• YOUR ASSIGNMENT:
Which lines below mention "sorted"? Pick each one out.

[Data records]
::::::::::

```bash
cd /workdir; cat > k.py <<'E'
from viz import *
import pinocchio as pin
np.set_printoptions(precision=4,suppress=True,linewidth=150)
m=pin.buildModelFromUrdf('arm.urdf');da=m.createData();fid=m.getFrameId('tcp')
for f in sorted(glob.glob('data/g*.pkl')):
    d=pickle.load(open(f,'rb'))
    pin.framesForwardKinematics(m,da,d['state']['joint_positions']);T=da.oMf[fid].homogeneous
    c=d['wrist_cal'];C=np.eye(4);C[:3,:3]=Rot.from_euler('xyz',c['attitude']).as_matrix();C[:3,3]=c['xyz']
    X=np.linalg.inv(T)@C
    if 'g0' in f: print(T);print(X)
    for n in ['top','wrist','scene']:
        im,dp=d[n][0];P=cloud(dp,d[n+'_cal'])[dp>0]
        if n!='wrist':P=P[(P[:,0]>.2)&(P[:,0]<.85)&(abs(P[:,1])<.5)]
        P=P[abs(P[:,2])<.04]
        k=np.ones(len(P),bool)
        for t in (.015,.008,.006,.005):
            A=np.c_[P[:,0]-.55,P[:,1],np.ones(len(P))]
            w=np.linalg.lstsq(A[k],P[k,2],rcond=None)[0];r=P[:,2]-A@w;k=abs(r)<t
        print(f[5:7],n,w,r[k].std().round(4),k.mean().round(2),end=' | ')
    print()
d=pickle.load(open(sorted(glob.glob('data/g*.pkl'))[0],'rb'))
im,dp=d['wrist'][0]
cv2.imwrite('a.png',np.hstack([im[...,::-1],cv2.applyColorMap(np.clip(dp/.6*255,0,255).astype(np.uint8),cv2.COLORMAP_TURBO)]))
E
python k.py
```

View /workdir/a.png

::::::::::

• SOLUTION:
for f in sorted(glob.glob('data/g*.pkl')):
d=pickle.load(open(sorted(glob.glob('data/g*.pkl'))[0],'rb'))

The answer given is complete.